Le motivazioni e le forme di queste resistenze, che muovono del resto da condizioni non paragonabili, sono molto diverse. E va subito chiarito che quelle di natura etica o di indignazione per gli orrori di cui si è stati testimoni non sono prevalenti. Più diffusa è la sensazione di essere manipolati dalle forze politiche dominanti, di essere asserviti a interessi particolari senza trarre per sé alcun beneficio, oppure la sfiducia e il risentimento nei confronti di governi che chiedono continuamente sacrifici senza offrire nulla in cambio. Infine, ma non in ultimo, il desiderio di salvaguardare la propria vita e integrità. Il rifiuto della guerra, insomma, è sempre anche rifiuto del proprio governo, che sia aggredito o aggressore, democratico o autoritario.
All’incompatibilità tra guerra e democrazia ci introduceva già un celebre testo classico, il passo forse più citato della Guerra del Peloponneso di Tucidide: il dialogo tra i Meli e gli Ateniesi. Il brano viene solitamente citato per mettere a confronto le ragioni della giustizia (i Meli che rivendicano la loro pacifica neutralità) con quelle della forza (la politica di assoggettamento) degli Ateniesi. I quali tagliano corto affermando che la giustizia può intervenire solo tra contendenti dotati di potere più o meno equivalente, mentre dove vi sia sproporzione conta solo la forza. La geopolitica contemporanea ha poco da aggiungere.
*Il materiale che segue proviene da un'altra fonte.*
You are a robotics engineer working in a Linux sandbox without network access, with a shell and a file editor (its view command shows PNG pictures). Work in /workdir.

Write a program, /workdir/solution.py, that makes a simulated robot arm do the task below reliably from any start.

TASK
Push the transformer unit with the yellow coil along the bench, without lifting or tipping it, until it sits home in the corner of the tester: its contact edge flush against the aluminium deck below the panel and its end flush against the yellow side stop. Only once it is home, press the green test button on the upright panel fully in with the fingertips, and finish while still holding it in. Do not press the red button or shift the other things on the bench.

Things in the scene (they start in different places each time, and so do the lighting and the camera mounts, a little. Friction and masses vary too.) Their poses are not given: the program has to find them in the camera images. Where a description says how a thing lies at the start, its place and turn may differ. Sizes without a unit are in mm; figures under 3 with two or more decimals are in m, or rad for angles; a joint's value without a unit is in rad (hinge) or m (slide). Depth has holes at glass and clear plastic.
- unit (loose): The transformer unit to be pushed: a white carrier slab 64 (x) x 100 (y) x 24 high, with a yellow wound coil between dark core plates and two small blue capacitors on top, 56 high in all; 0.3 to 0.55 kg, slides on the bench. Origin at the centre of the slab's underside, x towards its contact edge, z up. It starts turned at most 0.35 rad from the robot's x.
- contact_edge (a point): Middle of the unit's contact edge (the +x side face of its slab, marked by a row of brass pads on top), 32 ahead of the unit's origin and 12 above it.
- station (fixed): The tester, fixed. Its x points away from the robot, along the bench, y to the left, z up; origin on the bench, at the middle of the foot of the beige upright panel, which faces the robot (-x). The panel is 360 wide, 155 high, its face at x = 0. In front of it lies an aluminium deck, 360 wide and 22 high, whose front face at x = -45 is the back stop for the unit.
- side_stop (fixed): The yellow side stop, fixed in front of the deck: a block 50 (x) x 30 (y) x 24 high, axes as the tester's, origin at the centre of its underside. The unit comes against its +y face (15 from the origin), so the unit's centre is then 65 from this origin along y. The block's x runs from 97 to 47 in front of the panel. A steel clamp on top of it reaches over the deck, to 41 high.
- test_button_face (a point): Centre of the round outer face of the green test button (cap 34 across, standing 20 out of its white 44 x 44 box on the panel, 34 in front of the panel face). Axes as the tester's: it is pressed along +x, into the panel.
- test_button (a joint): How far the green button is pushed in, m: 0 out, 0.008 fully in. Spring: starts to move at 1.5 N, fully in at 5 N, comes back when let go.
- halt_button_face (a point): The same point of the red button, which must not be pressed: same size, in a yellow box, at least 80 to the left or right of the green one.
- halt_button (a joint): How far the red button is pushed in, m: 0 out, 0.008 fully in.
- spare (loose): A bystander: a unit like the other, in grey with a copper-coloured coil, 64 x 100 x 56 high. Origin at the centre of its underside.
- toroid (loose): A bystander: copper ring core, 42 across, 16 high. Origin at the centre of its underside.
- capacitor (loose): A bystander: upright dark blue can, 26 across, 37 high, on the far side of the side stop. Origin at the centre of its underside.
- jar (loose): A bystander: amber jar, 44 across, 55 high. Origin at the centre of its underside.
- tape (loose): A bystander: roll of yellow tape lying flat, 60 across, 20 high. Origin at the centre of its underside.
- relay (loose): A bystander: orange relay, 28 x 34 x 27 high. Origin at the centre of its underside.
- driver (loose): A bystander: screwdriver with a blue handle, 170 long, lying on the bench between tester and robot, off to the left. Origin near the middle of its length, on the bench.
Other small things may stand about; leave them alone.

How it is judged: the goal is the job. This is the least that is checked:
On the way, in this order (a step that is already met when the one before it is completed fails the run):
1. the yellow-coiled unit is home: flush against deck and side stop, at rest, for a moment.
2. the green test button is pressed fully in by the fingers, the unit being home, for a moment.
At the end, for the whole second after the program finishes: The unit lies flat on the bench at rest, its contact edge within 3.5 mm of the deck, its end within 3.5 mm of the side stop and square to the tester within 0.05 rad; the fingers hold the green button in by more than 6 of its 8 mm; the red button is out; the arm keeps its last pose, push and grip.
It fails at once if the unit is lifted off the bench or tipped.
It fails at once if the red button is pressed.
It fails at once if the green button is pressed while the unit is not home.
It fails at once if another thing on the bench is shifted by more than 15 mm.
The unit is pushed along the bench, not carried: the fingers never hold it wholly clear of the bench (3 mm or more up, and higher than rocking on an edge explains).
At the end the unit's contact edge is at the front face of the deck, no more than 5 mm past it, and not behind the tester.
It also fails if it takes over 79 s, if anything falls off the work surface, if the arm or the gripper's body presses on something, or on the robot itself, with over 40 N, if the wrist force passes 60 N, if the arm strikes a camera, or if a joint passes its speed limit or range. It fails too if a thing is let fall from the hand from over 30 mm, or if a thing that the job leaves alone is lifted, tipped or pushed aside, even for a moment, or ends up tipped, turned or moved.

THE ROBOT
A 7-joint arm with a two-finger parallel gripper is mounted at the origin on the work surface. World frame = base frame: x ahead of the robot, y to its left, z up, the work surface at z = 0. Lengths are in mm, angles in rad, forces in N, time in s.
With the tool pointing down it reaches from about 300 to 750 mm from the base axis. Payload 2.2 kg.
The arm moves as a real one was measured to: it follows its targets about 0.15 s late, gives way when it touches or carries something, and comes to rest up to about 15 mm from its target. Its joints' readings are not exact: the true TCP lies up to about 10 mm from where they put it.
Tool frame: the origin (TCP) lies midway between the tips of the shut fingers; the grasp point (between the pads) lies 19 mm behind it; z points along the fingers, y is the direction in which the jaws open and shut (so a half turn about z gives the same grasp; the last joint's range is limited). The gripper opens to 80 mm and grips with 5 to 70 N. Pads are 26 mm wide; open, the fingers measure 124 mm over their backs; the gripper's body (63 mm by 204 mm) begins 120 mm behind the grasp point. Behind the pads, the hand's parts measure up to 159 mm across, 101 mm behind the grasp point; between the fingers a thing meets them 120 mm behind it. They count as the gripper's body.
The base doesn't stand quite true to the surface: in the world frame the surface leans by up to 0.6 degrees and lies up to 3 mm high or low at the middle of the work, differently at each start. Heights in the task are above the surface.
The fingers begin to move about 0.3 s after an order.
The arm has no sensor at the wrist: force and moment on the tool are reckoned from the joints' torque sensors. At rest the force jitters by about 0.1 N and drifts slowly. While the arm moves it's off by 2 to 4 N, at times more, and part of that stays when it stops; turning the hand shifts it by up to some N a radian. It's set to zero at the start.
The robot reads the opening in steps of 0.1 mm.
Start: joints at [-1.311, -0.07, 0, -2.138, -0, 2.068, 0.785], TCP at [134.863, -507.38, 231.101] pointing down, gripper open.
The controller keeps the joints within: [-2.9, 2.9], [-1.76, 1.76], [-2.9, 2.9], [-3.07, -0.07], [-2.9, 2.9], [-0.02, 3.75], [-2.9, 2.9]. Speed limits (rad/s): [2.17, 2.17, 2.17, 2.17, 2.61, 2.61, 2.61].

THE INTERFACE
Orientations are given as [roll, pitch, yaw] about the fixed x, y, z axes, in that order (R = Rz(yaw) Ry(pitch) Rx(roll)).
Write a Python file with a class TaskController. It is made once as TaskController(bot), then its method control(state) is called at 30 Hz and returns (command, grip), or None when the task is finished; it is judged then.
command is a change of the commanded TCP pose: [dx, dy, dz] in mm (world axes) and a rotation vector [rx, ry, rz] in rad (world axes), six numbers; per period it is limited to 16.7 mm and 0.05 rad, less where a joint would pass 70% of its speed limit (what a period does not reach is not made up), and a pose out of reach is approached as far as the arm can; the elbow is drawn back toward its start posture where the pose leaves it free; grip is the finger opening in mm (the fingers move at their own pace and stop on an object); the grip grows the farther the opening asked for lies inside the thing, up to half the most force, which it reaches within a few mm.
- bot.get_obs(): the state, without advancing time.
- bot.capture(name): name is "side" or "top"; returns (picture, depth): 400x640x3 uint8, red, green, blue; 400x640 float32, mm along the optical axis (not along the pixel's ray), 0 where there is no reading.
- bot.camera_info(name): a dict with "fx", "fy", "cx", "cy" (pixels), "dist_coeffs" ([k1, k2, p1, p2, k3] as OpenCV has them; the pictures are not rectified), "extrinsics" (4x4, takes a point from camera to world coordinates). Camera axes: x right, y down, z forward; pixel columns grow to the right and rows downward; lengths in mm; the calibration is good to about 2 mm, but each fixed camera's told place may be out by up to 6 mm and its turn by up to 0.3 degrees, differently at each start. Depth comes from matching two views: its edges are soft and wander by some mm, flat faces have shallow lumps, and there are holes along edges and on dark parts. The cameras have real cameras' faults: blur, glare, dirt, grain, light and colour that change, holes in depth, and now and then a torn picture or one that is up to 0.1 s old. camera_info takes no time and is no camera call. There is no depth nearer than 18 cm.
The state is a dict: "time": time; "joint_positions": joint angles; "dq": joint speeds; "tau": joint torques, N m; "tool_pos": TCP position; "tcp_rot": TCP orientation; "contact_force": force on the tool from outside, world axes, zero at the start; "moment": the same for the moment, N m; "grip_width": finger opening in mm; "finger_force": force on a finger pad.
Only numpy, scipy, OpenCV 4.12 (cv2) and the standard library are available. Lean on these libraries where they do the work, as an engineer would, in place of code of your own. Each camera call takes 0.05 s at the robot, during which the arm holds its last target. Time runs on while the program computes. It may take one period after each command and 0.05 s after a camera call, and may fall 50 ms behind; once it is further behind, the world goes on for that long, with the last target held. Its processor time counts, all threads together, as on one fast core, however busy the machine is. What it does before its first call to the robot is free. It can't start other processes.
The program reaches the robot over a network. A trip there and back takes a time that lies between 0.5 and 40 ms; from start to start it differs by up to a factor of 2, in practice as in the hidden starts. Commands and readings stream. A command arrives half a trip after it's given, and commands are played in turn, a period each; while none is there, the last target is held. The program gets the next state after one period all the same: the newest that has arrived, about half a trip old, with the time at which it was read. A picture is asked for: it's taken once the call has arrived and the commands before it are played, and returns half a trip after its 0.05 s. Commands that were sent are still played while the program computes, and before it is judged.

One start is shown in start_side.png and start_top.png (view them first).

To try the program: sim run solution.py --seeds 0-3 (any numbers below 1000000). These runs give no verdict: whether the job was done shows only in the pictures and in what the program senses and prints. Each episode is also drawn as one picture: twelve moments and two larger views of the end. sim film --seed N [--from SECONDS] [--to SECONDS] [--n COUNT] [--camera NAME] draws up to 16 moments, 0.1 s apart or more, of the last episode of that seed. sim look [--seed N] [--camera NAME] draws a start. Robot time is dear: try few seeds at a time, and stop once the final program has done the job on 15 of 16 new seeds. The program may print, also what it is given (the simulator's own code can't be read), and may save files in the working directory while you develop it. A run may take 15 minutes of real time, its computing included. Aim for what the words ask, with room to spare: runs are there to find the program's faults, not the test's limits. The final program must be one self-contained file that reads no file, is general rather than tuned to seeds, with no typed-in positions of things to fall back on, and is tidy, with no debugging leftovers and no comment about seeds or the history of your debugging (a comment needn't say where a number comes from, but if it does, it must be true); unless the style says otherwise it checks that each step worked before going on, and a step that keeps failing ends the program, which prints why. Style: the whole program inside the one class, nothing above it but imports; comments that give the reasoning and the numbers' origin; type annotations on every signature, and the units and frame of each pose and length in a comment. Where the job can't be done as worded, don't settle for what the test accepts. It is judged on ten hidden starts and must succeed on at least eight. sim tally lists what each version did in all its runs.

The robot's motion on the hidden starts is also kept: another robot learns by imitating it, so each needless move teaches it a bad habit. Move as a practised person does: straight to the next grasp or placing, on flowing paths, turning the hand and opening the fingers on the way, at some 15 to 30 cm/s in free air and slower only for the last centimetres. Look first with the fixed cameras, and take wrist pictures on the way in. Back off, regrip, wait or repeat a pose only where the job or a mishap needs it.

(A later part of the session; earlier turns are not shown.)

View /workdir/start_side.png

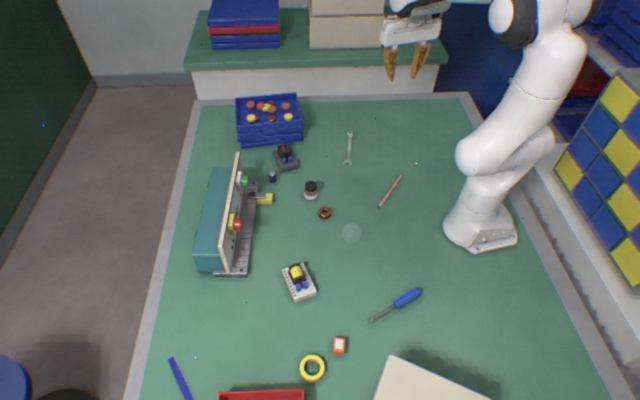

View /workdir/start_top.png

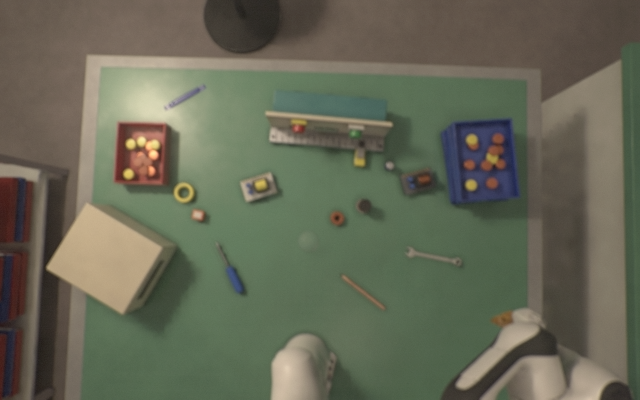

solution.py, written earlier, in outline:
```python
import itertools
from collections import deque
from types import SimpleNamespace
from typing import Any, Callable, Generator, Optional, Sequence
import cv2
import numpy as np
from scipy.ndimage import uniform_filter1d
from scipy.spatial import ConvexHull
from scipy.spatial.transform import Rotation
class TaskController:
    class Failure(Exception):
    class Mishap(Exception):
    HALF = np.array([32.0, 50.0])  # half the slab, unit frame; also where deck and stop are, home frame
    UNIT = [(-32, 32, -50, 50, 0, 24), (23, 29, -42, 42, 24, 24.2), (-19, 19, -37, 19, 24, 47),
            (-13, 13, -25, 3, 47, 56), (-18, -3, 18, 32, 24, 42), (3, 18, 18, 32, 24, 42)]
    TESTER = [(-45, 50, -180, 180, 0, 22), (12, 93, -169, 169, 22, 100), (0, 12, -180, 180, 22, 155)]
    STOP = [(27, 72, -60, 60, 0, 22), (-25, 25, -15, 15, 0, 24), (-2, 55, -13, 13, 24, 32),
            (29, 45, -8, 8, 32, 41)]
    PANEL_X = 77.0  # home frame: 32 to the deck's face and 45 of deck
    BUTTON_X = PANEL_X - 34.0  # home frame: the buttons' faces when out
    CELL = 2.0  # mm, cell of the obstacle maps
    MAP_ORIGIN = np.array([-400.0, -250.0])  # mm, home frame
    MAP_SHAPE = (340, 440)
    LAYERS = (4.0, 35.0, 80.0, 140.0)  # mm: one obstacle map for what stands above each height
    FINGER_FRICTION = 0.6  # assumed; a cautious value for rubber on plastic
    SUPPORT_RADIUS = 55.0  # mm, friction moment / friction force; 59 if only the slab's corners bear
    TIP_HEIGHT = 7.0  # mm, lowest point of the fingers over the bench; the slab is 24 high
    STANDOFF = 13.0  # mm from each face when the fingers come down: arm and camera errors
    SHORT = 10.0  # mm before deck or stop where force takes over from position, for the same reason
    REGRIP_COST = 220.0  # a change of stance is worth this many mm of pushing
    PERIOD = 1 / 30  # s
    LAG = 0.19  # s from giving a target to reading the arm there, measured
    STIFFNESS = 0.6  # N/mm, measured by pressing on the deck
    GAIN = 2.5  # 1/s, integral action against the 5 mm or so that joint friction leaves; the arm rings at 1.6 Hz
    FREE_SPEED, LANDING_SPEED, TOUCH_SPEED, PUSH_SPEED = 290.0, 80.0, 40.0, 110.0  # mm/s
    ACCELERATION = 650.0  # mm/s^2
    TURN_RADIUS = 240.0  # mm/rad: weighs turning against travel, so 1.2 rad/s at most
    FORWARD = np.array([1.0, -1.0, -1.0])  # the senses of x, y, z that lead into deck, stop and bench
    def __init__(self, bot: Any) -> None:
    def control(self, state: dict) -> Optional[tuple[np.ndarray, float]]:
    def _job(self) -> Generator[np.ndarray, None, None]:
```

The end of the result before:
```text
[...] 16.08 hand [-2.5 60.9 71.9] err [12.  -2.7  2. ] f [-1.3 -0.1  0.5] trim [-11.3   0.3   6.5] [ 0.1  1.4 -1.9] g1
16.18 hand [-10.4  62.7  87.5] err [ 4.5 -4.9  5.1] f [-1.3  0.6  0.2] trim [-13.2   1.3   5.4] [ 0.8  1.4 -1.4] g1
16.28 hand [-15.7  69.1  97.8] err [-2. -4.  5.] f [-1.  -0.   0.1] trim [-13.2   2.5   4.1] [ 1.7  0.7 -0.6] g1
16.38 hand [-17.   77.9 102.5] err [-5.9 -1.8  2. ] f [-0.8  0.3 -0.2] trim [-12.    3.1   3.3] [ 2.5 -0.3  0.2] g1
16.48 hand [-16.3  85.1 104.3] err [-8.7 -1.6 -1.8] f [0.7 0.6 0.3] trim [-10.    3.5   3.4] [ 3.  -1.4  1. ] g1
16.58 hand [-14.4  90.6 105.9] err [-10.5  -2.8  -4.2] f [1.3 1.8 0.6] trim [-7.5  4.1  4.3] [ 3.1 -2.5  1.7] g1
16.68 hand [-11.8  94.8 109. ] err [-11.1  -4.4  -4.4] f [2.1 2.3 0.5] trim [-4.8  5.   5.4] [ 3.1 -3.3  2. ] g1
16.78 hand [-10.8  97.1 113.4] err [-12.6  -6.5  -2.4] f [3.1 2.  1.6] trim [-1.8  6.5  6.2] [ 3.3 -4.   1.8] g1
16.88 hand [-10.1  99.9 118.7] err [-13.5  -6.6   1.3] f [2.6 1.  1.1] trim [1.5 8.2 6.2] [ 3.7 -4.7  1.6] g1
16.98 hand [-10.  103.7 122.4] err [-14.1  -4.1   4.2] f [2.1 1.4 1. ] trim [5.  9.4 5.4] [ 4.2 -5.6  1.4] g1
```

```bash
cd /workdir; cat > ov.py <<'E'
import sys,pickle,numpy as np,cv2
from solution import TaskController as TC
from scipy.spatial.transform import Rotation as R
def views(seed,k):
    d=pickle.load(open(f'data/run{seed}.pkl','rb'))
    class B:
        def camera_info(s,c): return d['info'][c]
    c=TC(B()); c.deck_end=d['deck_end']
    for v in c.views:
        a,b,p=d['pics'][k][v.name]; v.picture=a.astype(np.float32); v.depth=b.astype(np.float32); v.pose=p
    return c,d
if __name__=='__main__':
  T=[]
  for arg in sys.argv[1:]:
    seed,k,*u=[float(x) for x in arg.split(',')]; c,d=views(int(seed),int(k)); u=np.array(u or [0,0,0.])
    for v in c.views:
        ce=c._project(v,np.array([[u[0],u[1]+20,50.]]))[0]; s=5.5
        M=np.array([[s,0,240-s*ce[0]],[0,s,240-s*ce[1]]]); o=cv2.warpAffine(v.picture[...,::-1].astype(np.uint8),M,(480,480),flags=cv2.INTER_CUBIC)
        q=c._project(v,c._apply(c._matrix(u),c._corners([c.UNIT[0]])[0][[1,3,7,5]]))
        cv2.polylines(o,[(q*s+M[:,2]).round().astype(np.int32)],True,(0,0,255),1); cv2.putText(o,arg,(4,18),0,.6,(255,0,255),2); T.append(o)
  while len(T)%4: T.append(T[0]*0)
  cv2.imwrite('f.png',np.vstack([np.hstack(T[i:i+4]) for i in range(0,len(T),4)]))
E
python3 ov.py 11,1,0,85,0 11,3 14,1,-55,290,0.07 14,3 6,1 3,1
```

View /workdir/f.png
Ma merita invece attenzione una piccola premessa al dialogo con gli ambasciatori ateniesi: «I Meli non li introdussero dinanzi all’assemblea, ma li invitarono ad esporre le ragioni per le quali erano venuti dinanzi ai magistrati e ai maggiorenti». Gli Ateniesi capiscono al volo che «le trattative non si svolgono dinanzi al popolo, evidentemente per evitare che i più si lascino da noi ingannare» ma in fondo condividono la logica di questa esclusione, che è poi quella del potere sovrano. La resistenza decisa dai maggiorenti finirà malissimo.
Un episodio riportato nel Libro dei re rafforza questa esclusione della volontà popolare dalle questioni della pace e della guerra. Nel 701 a.C. Gerusalemme è assediata dagli Assiri. Eliakim, portavoce degli assediati, così si rivolge al comandante nemico: «Ti prego, parla in aramaico, perché noi intendiamo la tua lingua, ma non ci parlare in lingua giudaica, poiché il popolo, che è sopra le mura, ascolta». Ma l’assiro, che intuisce la possibile distanza tra l’interesse popolare e quello del regnante, parla in giudaico proprio per approfittarne.
Lunga è dunque la storia che sottrae al demos la decisione sulla pace e sulla guerra. Dichiarazioni di guerra e trattati di pace non procedono per via democratica e non possono essere sottoposti a referendum. Anche il programma di riarmo della Ue, come abbiamo visto, è stato sottratto al normale iter parlamentare. Perché già la preparazione bellica è incompatibile con la trasparenza e la democrazia. La guerra in Ucraina, intanto, rinvia sine die le elezioni politiche e il giudizio su Zelenskyj. Quella di Gaza, alla quale altre già vanno aggiungendosi in Libano e Siria, eternizza e rafforza il potere personale di Benjamin Netanyahu e della sua conventicola. Grazie alla guerra i caratteri democratici e il residuo di laicità dello stato di Israele vengono smontati pezzo dopo pezzo, le opposizioni messe a tacere, l’impunità garantita a criminali di guerra e politici profittatori. L’emergenza, assai spesso artificiosa e interessata, è lo strumento meglio collaudato per restringere o cancellare del tutto diritti e democrazia. La guerra, come emergenza estrema, il più radicale ed efficace di tutti. Le guerre sono dunque sempre contro la democrazia, anche quando vengono dichiarate con il pretesto di difenderla.
Probabilmente è questo che obiettori, renitenti e disertori hanno ben compreso, sottraendosi al sacrificio per qualcosa che in nessun modo li rappresenta. Poiché nella guerra non vi è alcuna rappresentanza se non quella di entità astratte, ideologiche o integralmente ostili alla vita reale.